Well, admittedly I haven’t read the paper entirely yet, but in the documentary he is contrasting it with a crime model in Romania, where Chocescu had forced women to have babies in hopes of stimulating economic growth and jobs (crazy, I know). Anyways, the increased unwanted babies resulted in an increase in crime in the same time period from the increase in birth as the inverse relationship occurred in the the US in relation to Roe v Wade (not the same years, the same difference in time). Either way, I think I’d best read the paper.

MacBean's avatar

@deni I was also pro-life at one point. Then I turned about ten years old, read a little, shed my religious brainwashing, and got a clue. I know lots of others who switched from pro-life to pro-choice, too. But I’ve never met anyone who went the other direction.

BhacSsylan's avatar

@cockswain I did, but still, numbers numbers numbers. No reference to sociology to show that this link is possible beyond the numbers aspect. I also direct you to page 398 and 399. Those are some ugly looking graphs, just to say.

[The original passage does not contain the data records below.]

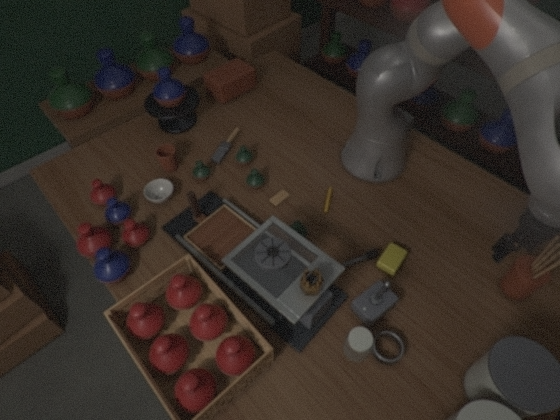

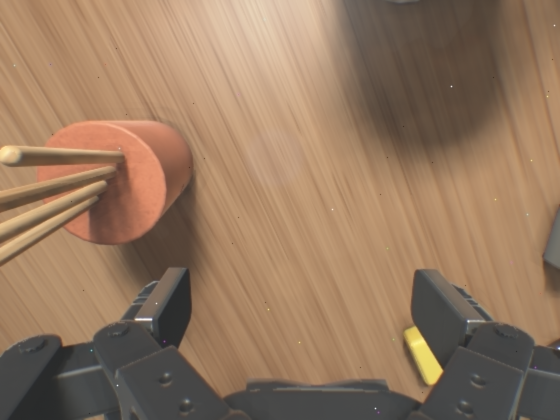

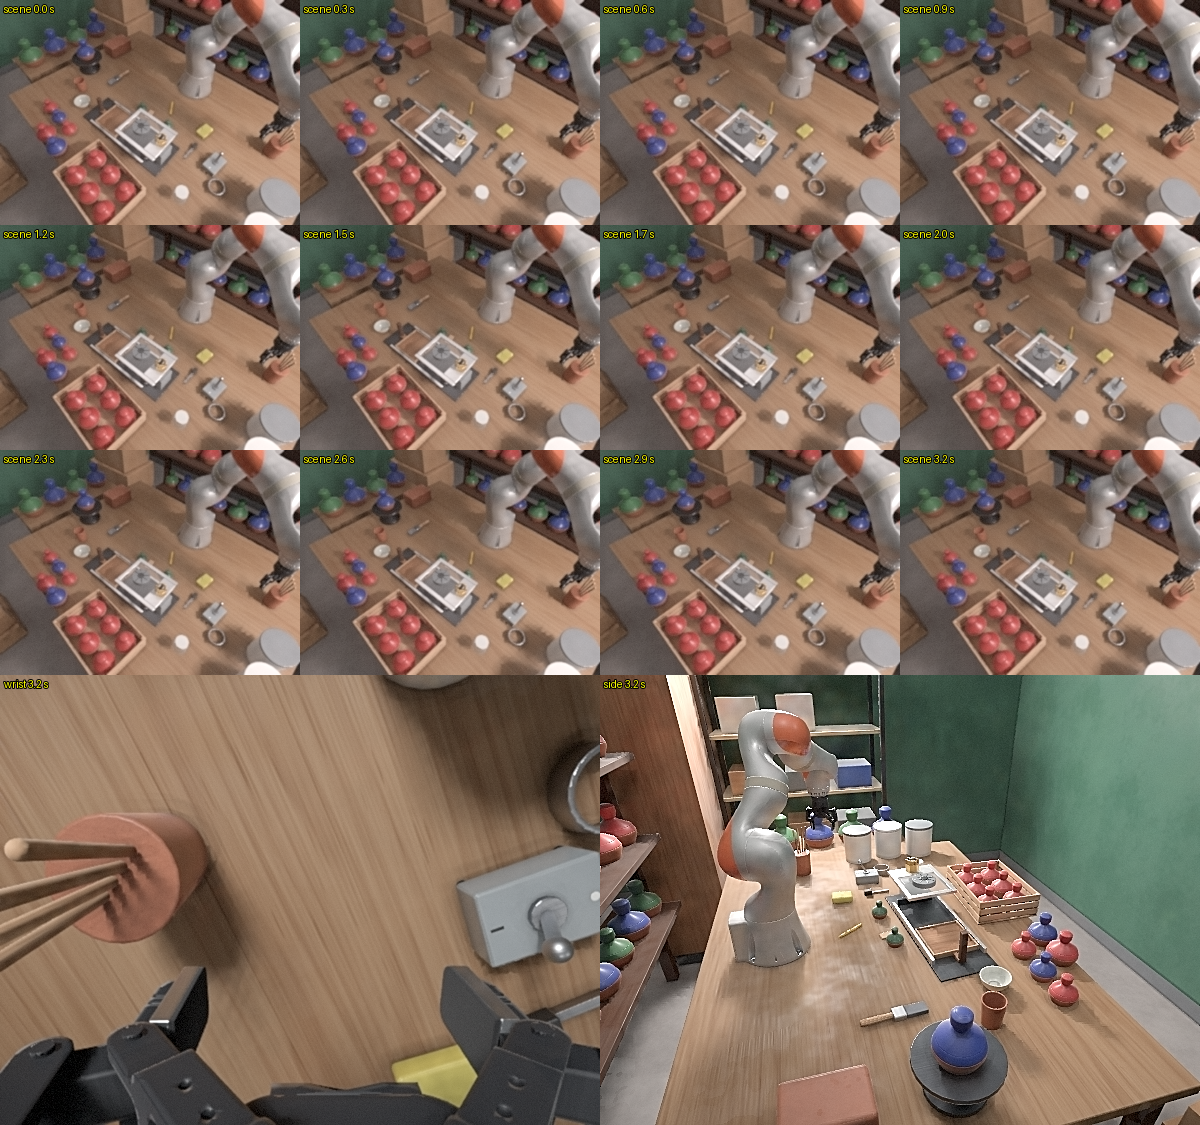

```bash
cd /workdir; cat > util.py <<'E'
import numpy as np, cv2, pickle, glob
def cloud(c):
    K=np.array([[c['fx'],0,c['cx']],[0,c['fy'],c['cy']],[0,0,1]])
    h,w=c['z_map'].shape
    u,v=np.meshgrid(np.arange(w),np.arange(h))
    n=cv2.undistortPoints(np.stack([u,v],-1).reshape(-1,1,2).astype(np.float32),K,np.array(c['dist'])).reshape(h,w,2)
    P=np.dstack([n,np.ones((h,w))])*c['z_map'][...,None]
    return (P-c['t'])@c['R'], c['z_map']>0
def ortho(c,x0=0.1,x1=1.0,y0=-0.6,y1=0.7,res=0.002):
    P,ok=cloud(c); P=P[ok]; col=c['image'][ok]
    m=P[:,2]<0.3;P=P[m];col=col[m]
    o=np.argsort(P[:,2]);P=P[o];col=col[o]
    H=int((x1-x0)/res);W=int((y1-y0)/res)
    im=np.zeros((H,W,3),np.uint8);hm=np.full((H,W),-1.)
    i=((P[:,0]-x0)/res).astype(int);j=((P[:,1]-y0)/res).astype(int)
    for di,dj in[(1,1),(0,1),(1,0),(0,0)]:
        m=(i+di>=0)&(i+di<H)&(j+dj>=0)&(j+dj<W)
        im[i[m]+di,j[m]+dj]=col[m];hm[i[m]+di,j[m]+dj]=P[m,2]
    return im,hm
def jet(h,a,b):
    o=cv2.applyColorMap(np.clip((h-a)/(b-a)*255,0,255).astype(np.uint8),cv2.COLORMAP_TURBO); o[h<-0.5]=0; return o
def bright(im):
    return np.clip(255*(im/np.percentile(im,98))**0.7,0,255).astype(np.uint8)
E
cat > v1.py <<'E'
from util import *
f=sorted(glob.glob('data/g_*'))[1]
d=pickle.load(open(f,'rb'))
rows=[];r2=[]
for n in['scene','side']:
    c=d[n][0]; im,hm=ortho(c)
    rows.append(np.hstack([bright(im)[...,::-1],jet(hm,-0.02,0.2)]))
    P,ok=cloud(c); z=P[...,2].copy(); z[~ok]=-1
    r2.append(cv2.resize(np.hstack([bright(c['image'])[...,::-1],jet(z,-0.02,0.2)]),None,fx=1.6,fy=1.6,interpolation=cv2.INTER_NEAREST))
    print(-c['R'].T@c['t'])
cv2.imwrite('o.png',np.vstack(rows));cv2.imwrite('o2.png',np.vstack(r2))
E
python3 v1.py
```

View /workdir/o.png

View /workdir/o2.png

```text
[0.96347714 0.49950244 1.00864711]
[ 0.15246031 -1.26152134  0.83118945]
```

Oh, and the Romania story isn’t uncommon. Again, any forced eugenics tends to go that way. The state controls whether or not you should reproduce, so just as it tells some not to, it tells some they have to.

Also, I didn’t realize how well stated Roe v Wade is: “The detriment that the State would impose upon the pregnant woman by denying this choice altogether is apparent. SpecifiŽc and direct harm medically diagnosable even in early pregnancy may be involved. Maternity, or additional offspring, may force upon the woman a distressful life and future. Psychological harm may be imminent. Mental and physical health may be taxed by child care. There is also the distress, for all concerned, associated with the unwanted child, and there is the problem of bringing a child into a family already unable, psychologically and otherwise, to care for it.”

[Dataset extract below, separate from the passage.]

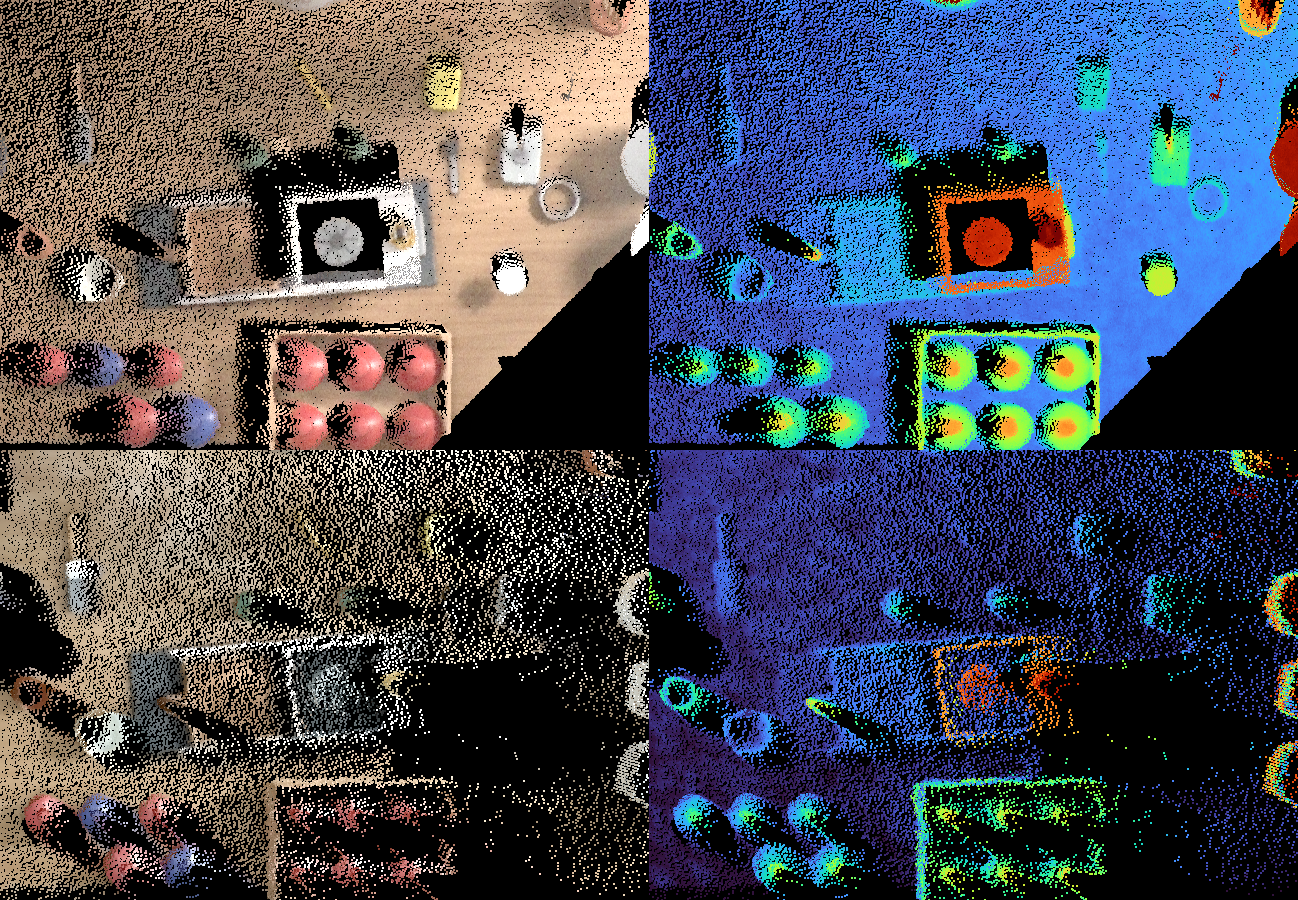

Edit: And again, I do think it’s a good argument, and the paper as a whole is well done. I’m simply not convinced enough to use the argument myself.

gorillapaws's avatar

@Nullo how many crack-babies have you adopted?

bkcunningham's avatar

@gorillapaws two here. How about you?

BhacSsylan's avatar

@cockswain Wow, just now realized I had you and @deni merged into one person in my head for a while there. My comment way up thread about me being a pro-lifer before and now pro-choice was actually for @deni. Sorry if that caused any confusion.

deni's avatar

Can’t believe I didn’t link this song before. It sums it all up so well.

Seaofclouds's avatar

I know this is a month old, but I am interested to see what happens for Planned Parenthood now since it seems to be one of the biggest arguing points about the budget. Anyone else following what’s going on?

crisw's avatar

@Seaofclouds

I am. In all of its ridiculousness. Stupid grandstanding Republicans, threatening to bring down the government over whether or not poor women get reproductive heath care…

gorillapaws's avatar

@crisw weren’t they supposed to be against the government coming between a patient and their doctor?

Hilda's avatar

Republicans want to defund Planned parenthood because they really want to breed an army and a slave class.

Seaofclouds's avatar

It seems (from what I read this morning) that Planned Parenthood may have been saved in the deal they made at the last minute to avoid the shutdown. The article I read didn’t give many specifics, but it did mention that they saved funding for family planning. I doubt the Republicans will stop there though.

laureth's avatar

And isn’t that “deal” just delaying a shutdown for another week? I’m sure it’ll be on the chopping block again in a few days.

BhacSsylan's avatar

Yeah, it’s been saved in the provisional bill, which lasts until September. As far as I can tell they still need to pass a full budget. This current measure is apparently not too bad, though, though details are few (that I can find). Biggest spending cut in history, etc.

More interestingly, Boehner is apparently telling people to shut up about cutting Title X, which is pretty cool. We’ll have to see.